Лжец употребляет привычные обозначения, слова для того, чтобы представить несуществующее как то, что существует ‹…› Он злоупотребляет укоренившейся конвенцией, производя произвольные подмены или даже вкладывая в слова противоположный смысл
(Nietzsche, 1984a, 1019).Тем самым Ницше отвергает онтологическое понимание истины и прокладывает дорогу теории консенсуса.

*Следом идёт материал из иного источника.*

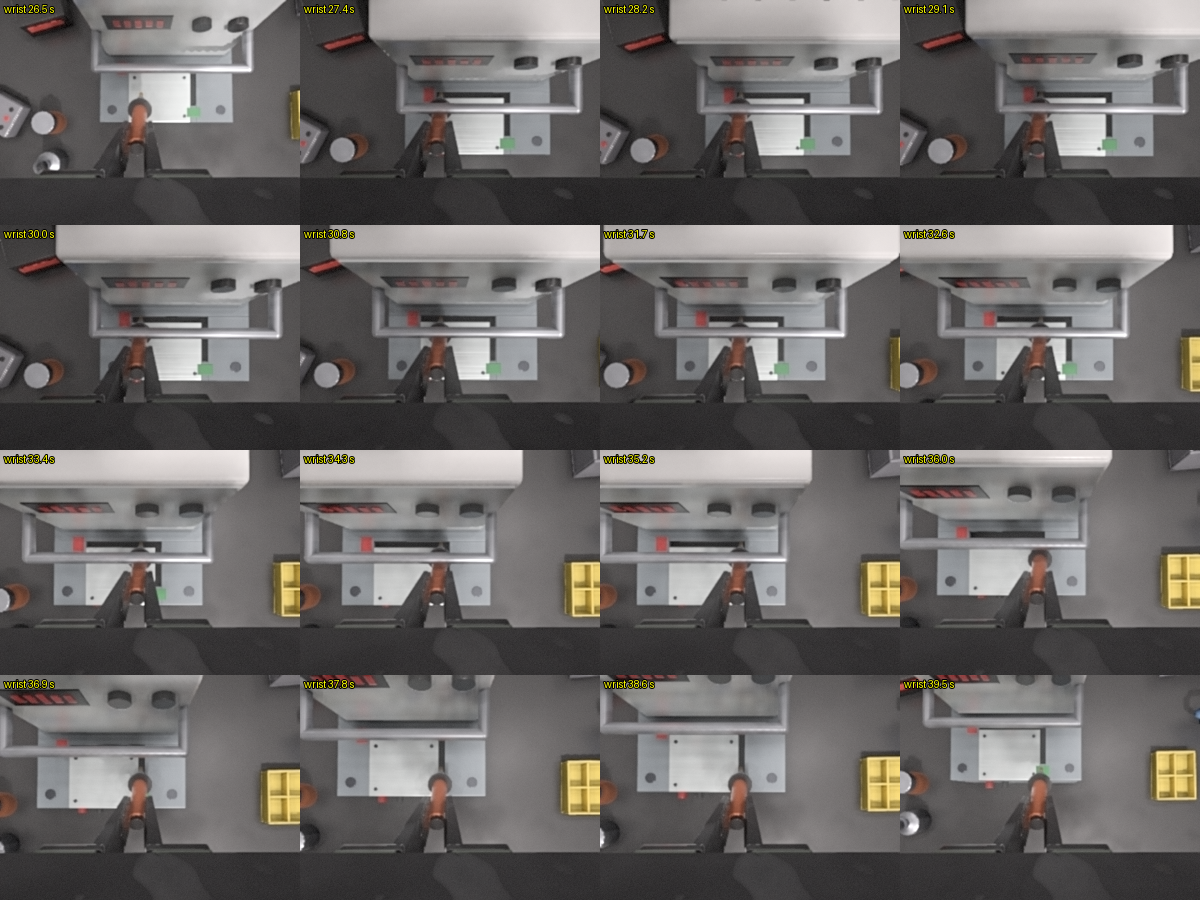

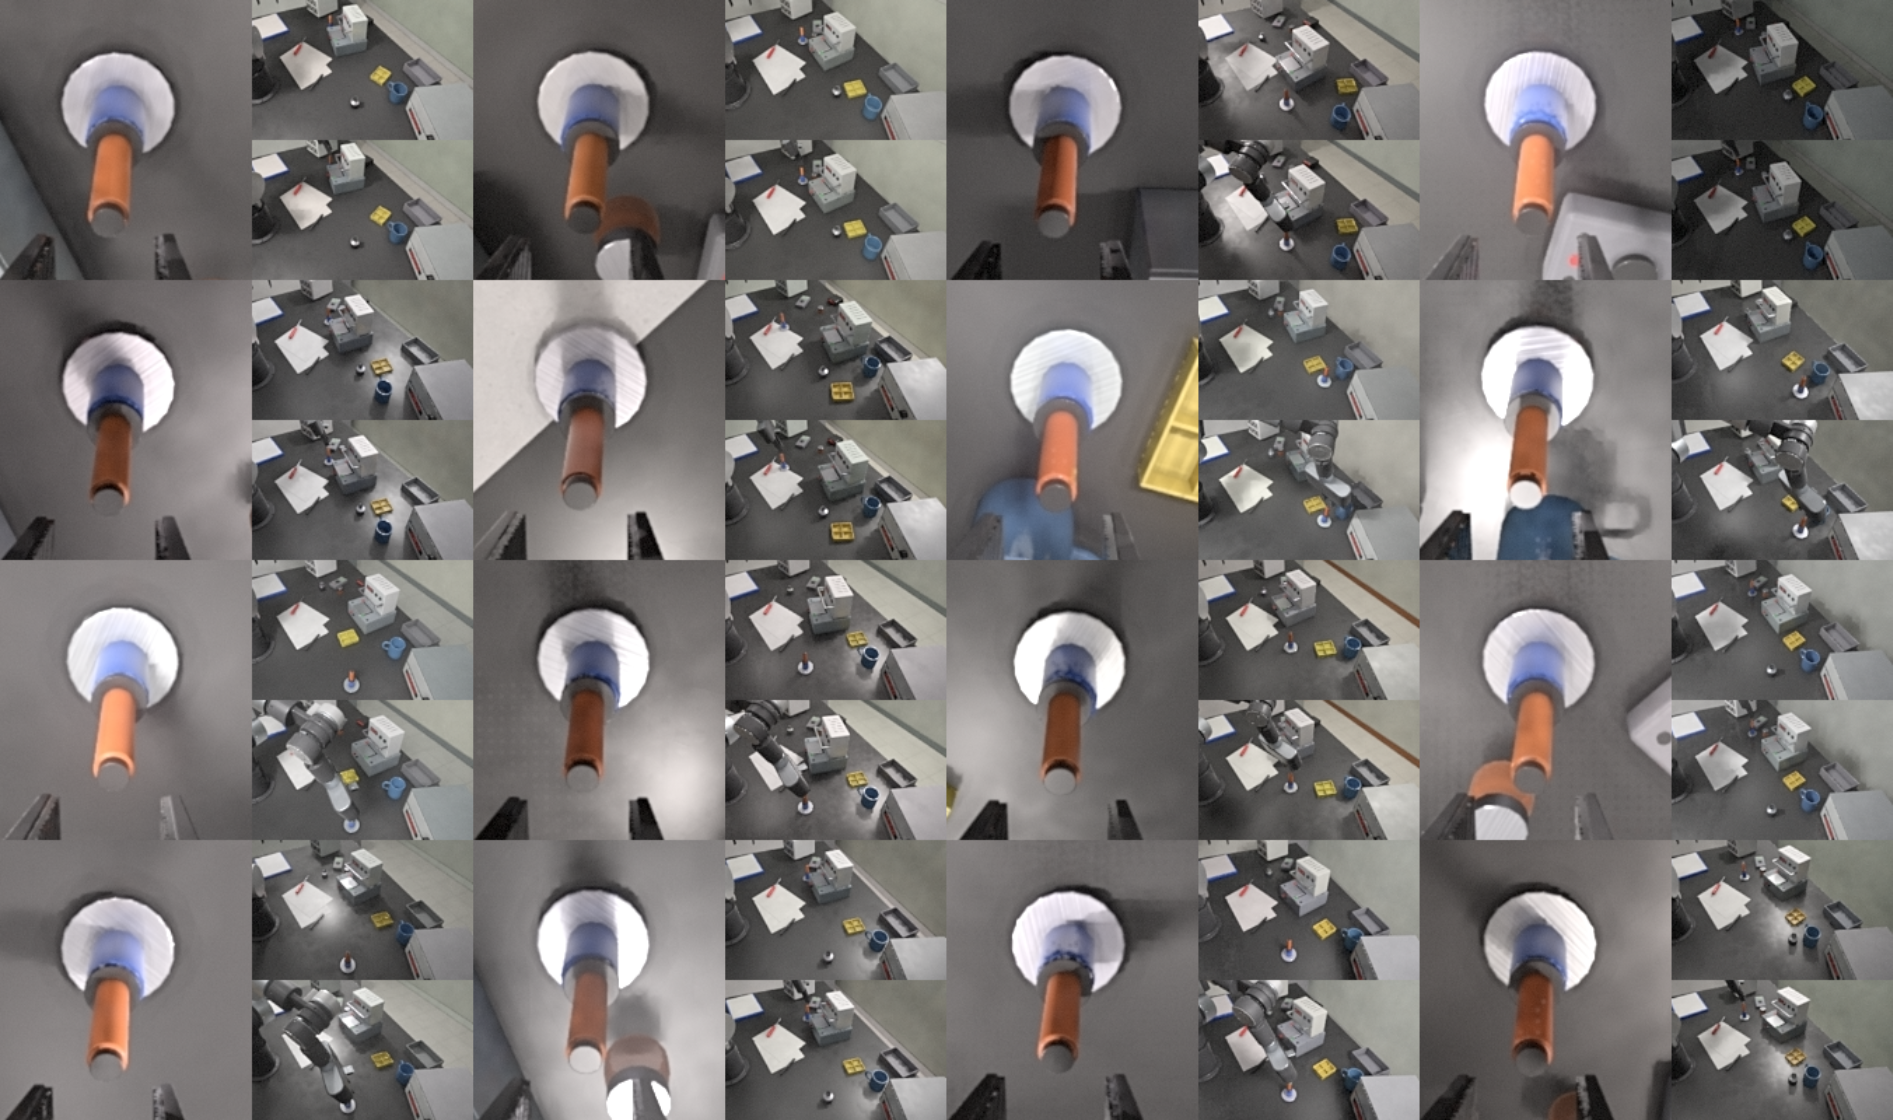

Традиция Ницше важна для трех русских драм не в меньшей степени, чем традиция Августина. Все они исходят из предположения, что официальное слово ориентировано на обман, что речь представителей государства принципиально лжива и что каждый, кто участвует в формировании официального дискурса, должен овладеть правилами лживой речи – тогда он становится «человеком с умом», politicus
. Таков Павел Гулячкин в «Мандате»; несмотря на то что он терпит поражение, он все же представляет именно тип человека политического, или, в русской транскрипции, самозванца и узурпатора. Во всех драмах правила дискурса задает чиновничье государство, и они таковы, что следование им ведет к нарушению соответствия между словом и предметом, вступая в непримиримое противоречие с представлением о «слове правды», в которое верили старообрядцы. Опыт общения с властью приводит к тому, что грамматоцентрическая вера в тождество слова и вещи оказывается перевернутой с ног на голову: официальное слово начинает отождествляться с ложью.В случае «Ревизора» привлекает внимание еще один аспект понятия «ложь» – ее близость к фикции. Теории лжи, освещающие этот аспект, сосредоточены, как правило, на человеке, неспособном отличить фантазию от реальности и становящемся героем собственных вымыслов. Хаймито фон Додереру принадлежит слово «псевдолог», обозначающее того, кто «сам себя одурманивает» (Doderer, 1970, 277), и понятие «псевдологическое пространство», а Карл Ясперс сравнивает в книге «Об истине» ложь с актерской игрой. Человек, подчинивший себя своим фантазиям, теряет реальную почву под ногами, подменяя ее pseudologia phantastica
(Jaspers, 1947, 562). Другой аспект лжи как фикции освещает Ханна Арендт, рассматривая ложь в политике под именем image-making как «тотальную фикцию» (Arendt, 1972, 83)[384]. Подобно понятию duplex oratio, концепты лживой фантазии и тотальной фикции применимы и к слову поэтическому, которое функционирует именно в качестве отступления от бытовой речи и наличной действительности с ее «истиной». Поэтическая речь также замещает прямое значение (proprium), ставя на его место переносное (improprium). По Вейнриху, различие между ложью и фикцией заключается в том, что последняя, в отличие от первой, маркирована: «Сигналы лживости так же неотъемлемы от литературной лжи, как сигналы иронии от иронии» (Weinrich, 1966, 68). Следует добавить, что поэтическое слово в его двойственности на пересечении прямого и переносного смыслов, proprium и improprium, характеризуется амбивалентностью, не поддается прикреплению к одному сигнификату. В этом состоит его отличие от лжи, которая искажает истинный сигнификат таким образом, что он исчезает из поля зрения. В случае лжи лживый знак выдает себя за истинный, ложь симулирует правду.